Il modello 4+2, che prevede il conseguimento del diploma in quattro anni e la possibilità di proseguire con due anni di formazione negli ITS Academy per ottenere una specializzazione tecnica superiore, sembra aver colto nel segno. Non solo perché riduce di un anno il percorso scolastico tradizionale, ma anche perché offre agli studenti una via più rapida verso l’inserimento professionale, settore in cui la domanda di competenze tecniche è in costante crescita.

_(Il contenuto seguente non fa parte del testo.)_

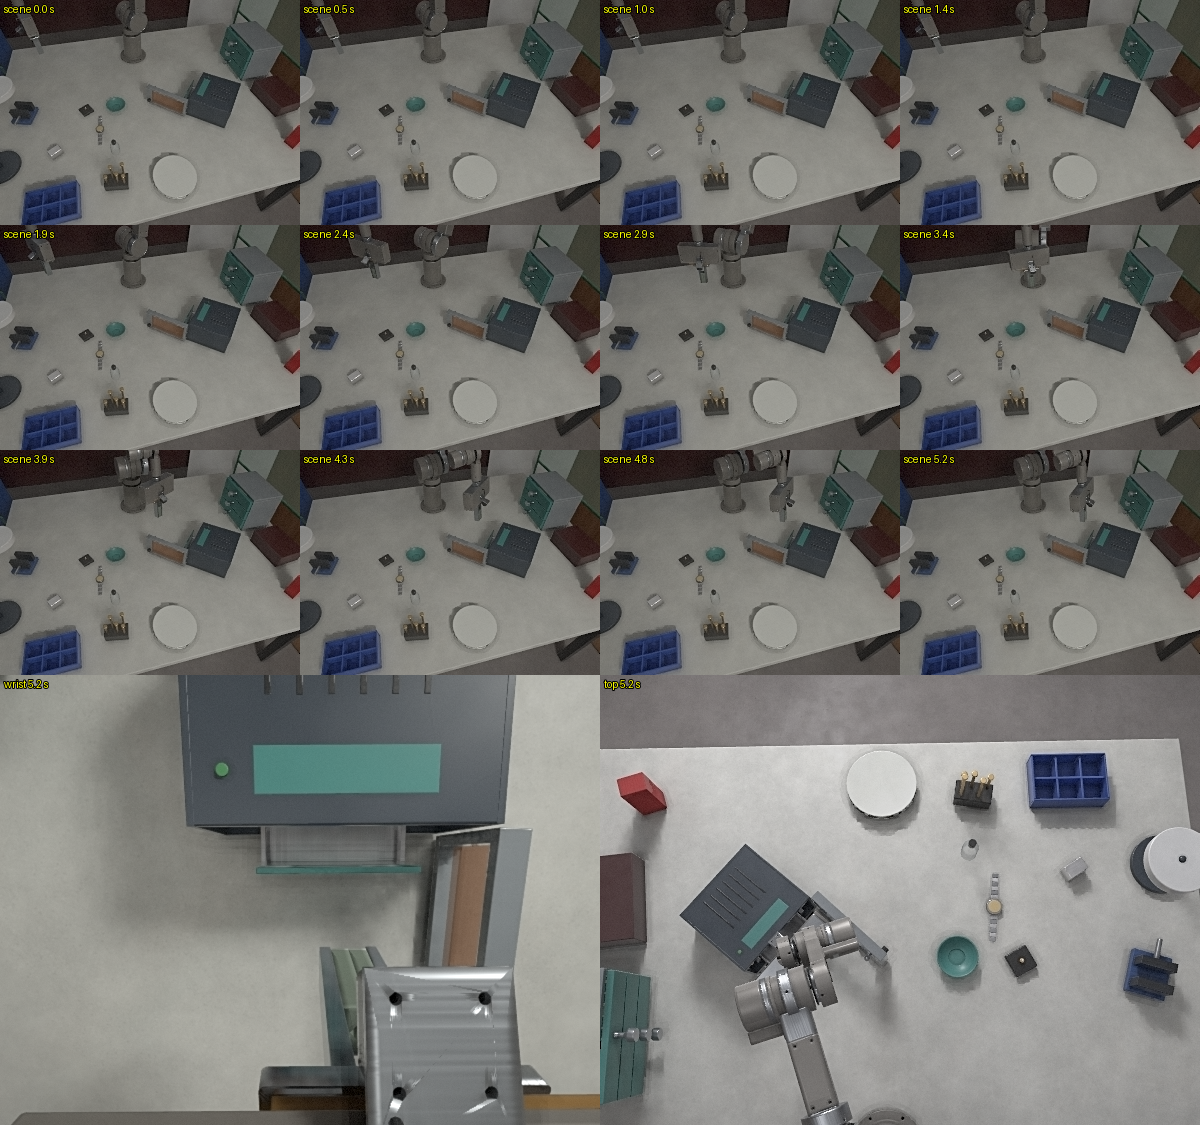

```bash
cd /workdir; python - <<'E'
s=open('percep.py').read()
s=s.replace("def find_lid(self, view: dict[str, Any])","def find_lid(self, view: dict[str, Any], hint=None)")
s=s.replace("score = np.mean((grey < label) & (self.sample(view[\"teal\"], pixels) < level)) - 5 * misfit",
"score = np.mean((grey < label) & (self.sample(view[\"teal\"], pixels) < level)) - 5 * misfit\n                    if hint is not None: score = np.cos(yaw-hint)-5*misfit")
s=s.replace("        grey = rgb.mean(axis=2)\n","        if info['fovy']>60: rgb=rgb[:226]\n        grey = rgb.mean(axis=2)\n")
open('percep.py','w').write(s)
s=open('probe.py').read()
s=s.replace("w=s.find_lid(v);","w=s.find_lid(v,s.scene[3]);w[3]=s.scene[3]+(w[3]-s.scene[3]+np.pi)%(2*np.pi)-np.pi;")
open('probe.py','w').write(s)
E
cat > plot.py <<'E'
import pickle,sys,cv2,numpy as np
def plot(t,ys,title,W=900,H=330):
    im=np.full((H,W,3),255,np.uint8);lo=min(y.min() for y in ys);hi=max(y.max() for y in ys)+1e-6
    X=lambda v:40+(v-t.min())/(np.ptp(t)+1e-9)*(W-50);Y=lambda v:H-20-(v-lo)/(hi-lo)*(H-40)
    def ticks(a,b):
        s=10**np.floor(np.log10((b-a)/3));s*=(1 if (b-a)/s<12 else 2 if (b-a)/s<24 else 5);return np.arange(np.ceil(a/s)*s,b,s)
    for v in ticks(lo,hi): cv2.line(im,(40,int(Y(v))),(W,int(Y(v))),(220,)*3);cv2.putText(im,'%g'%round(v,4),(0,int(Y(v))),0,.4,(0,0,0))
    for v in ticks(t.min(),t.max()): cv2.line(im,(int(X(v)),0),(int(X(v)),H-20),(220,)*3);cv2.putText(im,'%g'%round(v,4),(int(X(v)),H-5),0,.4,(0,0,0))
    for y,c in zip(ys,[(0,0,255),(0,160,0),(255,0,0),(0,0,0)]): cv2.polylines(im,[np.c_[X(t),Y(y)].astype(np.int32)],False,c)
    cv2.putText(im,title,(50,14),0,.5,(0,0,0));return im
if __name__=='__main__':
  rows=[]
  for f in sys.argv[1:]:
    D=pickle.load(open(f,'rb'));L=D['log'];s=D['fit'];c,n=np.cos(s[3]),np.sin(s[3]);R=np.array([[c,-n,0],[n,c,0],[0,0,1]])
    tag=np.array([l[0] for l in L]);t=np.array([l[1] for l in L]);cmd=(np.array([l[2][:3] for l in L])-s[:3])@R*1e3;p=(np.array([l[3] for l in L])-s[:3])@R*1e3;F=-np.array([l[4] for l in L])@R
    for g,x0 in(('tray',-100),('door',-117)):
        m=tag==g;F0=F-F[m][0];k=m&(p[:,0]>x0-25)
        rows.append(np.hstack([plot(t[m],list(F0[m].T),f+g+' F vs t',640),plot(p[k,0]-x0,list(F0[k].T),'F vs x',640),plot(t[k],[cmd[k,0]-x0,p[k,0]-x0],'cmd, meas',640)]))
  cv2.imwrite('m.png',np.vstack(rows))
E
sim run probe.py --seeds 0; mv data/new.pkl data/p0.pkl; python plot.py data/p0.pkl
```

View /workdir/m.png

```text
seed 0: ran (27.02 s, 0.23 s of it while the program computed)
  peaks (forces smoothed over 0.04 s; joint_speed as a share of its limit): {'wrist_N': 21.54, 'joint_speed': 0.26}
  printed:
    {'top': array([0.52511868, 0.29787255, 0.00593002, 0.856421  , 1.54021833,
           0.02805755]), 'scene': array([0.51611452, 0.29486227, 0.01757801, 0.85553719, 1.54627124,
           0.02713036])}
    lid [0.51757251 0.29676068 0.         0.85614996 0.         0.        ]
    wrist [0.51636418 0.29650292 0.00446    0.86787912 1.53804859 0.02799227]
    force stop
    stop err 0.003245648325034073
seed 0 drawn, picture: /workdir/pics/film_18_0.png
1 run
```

A Cremona, l’istituto Ghisleri Vacchelli è uno degli esempi più emblematici di questa tendenza. La scuola ha puntato fortemente sul nuovo percorso, registrando un vero e proprio boom di adesioni. Un successo che si inserisce in un contesto nazionale in cui, nonostante la preferenza per i licei rimanga alta tra gli studenti, emerge sempre più la necessità di formare figure specializzate, soprattutto in ambito STEM (scienze, tecnologia, ingegneria e matematica).
Secondo l’ultimo report del Sistema Informativo Excelsior di Unioncamere, infatti, il mercato del lavoro italiano avrà bisogno, tra il 2024 e il 2028, di circa 72 mila nuovi lavoratori specializzati all’anno. Un dato che mette in luce il divario tra le scelte formative degli studenti e le reali esigenze delle aziende, sempre più alla ricerca di profili tecnici qualificati.
Tuttavia, non mancano le ombre nel panorama delle iscrizioni scolastiche. In provincia di Treviso, ad esempio, si registra un calo significativo: 378 alunni in meno si iscriveranno alle scuole primarie nel prossimo anno scolastico, mentre 411 in meno sceglieranno le superiori. Un fenomeno che, seppur localizzato, riflette una tendenza più ampia legata all’inverno demografico e alla riduzione della popolazione in età scolare.